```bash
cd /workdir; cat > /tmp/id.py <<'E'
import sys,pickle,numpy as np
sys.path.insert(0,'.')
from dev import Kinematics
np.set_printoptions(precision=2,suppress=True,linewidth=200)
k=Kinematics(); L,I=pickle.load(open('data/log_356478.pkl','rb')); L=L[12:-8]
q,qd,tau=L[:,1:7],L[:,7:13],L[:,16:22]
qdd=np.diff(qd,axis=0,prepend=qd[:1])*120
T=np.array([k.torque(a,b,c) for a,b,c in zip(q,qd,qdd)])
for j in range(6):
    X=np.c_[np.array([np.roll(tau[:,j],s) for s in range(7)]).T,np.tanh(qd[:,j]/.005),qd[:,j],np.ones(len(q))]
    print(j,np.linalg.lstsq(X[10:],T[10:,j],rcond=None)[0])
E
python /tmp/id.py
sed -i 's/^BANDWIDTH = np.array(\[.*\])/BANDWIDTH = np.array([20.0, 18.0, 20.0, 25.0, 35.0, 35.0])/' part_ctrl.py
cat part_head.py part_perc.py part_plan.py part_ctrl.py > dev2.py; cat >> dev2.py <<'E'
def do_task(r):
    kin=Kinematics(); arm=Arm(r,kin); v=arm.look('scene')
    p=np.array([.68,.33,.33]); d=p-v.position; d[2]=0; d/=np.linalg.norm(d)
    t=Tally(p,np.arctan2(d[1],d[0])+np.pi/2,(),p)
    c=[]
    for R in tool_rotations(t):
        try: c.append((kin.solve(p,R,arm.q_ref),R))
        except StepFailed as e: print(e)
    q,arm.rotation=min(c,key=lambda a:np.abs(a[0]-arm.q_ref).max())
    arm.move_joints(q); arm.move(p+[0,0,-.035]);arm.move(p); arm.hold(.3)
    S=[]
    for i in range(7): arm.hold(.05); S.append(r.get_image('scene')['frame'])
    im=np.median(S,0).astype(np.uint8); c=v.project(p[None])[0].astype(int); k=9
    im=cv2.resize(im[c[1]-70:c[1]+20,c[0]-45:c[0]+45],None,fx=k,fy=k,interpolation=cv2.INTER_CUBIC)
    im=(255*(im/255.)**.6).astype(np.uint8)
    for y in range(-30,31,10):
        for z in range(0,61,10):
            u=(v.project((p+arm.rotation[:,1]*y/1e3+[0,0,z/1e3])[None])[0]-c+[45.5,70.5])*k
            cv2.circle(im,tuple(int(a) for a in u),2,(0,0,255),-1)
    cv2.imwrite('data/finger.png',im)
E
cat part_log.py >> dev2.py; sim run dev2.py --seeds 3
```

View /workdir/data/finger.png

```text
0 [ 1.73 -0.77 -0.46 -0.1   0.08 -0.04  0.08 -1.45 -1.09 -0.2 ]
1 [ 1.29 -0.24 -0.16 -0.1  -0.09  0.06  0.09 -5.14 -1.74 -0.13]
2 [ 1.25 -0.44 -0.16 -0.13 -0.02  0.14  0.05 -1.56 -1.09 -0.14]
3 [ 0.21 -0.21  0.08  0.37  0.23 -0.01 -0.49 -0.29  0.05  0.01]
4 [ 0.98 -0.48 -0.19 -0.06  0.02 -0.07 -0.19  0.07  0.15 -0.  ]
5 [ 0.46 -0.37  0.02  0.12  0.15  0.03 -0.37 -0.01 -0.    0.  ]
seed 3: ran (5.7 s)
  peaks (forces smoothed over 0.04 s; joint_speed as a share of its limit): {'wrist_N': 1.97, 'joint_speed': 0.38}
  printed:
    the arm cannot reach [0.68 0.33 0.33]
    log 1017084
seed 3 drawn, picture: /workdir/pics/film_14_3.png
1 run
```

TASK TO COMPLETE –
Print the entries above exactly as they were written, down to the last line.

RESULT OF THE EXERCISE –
```bash
cd /workdir; cat > /tmp/id.py <<'E'
import sys,pickle,numpy as np
sys.path.insert(0,'.')
from dev import Kinematics
np.set_printoptions(precision=2,suppress=True,linewidth=200)
k=Kinematics(); L,I=pickle.load(open('data/log_356478.pkl','rb')); L=L[12:-8]
q,qd,tau=L[:,1:7],L[:,7:13],L[:,16:22]
qdd=np.diff(qd,axis=0,prepend=qd[:1])*120
T=np.array([k.torque(a,b,c) for a,b,c in zip(q,qd,qdd)])
for j in range(6):
    X=np.c_[np.array([np.roll(tau[:,j],s) for s in range(7)]).T,np.tanh(qd[:,j]/.005),qd[:,j],np.ones(len(q))]
    print(j,np.linalg.lstsq(X[10:],T[10:,j],rcond=None)[0])
E
python /tmp/id.py
sed -i 's/^BANDWIDTH = np.array(\[.*\])/BANDWIDTH = np.array([20.0, 18.0, 20.0, 25.0, 35.0, 35.0])/' part_ctrl.py
cat part_head.py part_perc.py part_plan.py part_ctrl.py > dev2.py; cat >> dev2.py <<'E'
def do_task(r):
    kin=Kinematics(); arm=Arm(r,kin); v=arm.look('scene')
    p=np.array([.68,.33,.33]); d=p-v.position; d[2]=0; d/=np.linalg.norm(d)
    t=Tally(p,np.arctan2(d[1],d[0])+np.pi/2,(),p)
    c=[]
    for R in tool_rotations(t):
        try: c.append((kin.solve(p,R,arm.q_ref),R))
        except StepFailed as e: print(e)
    q,arm.rotation=min(c,key=lambda a:np.abs(a[0]-arm.q_ref).max())
    arm.move_joints(q); arm.move(p+[0,0,-.035]);arm.move(p); arm.hold(.3)
    S=[]
    for i in range(7): arm.hold(.05); S.append(r.get_image('scene')['frame'])
    im=np.median(S,0).astype(np.uint8); c=v.project(p[None])[0].astype(int); k=9
    im=cv2.resize(im[c[1]-70:c[1]+20,c[0]-45:c[0]+45],None,fx=k,fy=k,interpolation=cv2.INTER_CUBIC)
    im=(255*(im/255.)**.6).astype(np.uint8)
    for y in range(-30,31,10):
        for z in range(0,61,10):
            u=(v.project((p+arm.rotation[:,1]*y/1e3+[0,0,z/1e3])[None])[0]-c+[45.5,70.5])*k
            cv2.circle(im,tuple(int(a) for a in u),2,(0,0,255),-1)
    cv2.imwrite('data/finger.png',im)
E
cat part_log.py >> dev2.py; sim run dev2.py --seeds 3
```

View /workdir/data/finger.png

```text
0 [ 1.73 -0.77 -0.46 -0.1   0.08 -0.04  0.08 -1.45 -1.09 -0.2 ]
1 [ 1.29 -0.24 -0.16 -0.1  -0.09  0.06  0.09 -5.14 -1.74 -0.13]
2 [ 1.25 -0.44 -0.16 -0.13 -0.02  0.14  0.05 -1.56 -1.09 -0.14]
3 [ 0.21 -0.21  0.08  0.37  0.23 -0.01 -0.49 -0.29  0.05  0.01]
4 [ 0.98 -0.48 -0.19 -0.06  0.02 -0.07 -0.19  0.07  0.15 -0.  ]
5 [ 0.46 -0.37  0.02  0.12  0.15  0.03 -0.37 -0.01 -0.    0.  ]
seed 3: ran (5.7 s)
  peaks (forces smoothed over 0.04 s; joint_speed as a share of its limit): {'wrist_N': 1.97, 'joint_speed': 0.38}
  printed:
    the arm cannot reach [0.68 0.33 0.33]
    log 1017084
seed 3 drawn, picture: /workdir/pics/film_14_3.png
1 run
```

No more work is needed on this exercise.